In the Central Valley of California, where I live, temperatures are spiking up to 107 degrees. But every cell of my body is aflame--an internal fire I've built with sticks and starter, in the pit of my belly, in the center of my heart. And I refuse to douse it in the usual ways--there's so many ways to quiet pain. But there's something being forged here, through the courses I traversed to be with X-man, and now the road away from him. (I've changed his name to X-man because of his great love for super heroes and because I spent all last night x-ing him out--deleting his numbers, burning letters & poems, dumping text messages.)

I do not yet know what I am making, but like anything made by metalsmiths, it's weighty and of value. It will be solid, not hollow.

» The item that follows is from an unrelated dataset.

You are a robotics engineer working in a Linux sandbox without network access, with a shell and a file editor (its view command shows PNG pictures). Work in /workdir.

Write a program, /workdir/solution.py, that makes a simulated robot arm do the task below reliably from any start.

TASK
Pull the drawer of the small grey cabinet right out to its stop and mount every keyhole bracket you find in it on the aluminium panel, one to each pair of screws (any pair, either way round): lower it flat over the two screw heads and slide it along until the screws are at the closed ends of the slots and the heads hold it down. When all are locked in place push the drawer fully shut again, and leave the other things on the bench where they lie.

There's this theory I've pieced together--every time I experience pain, I think it's going to get easier. "Oh, broken-heartedness? I know how to do that! Piece of cake!" Instead, my experience is that it gets harder, more debilitating, as if each time simply stacks onto the last time, eventually leading to this giant bonfire of pain. The problem is, in the past, I've used various methods to keep from staying on fire, extinguishing the feelings before all the firestarter burned away. So the first kindling of disappointment (say my father's fierce frown when I was three) continues to sit there, on the bottom of the pile, continues to fuel the burn I feel whenever someone profoundly disappoints me. In the past, I've used alcohol, food, movies, internet, spending, sex, thoughts of suicide, and etc. to distract and even keep the flames down.

But if I want to burn away all the wreckage of my past, I need to say yes to the fire within me. The anger and rage, the disappointment and hate. I need to pile it up and keep it lit, sheltering it from rain and wind, until all that's left is a pile of ashes that I eventually breathe out, and let loose to the soft breezes of July nights, watch the gray bits of what I used to want swirl up towards the stars, while what remains in my chest is a new heart, made of pure silver, and cooling into place, readying to last.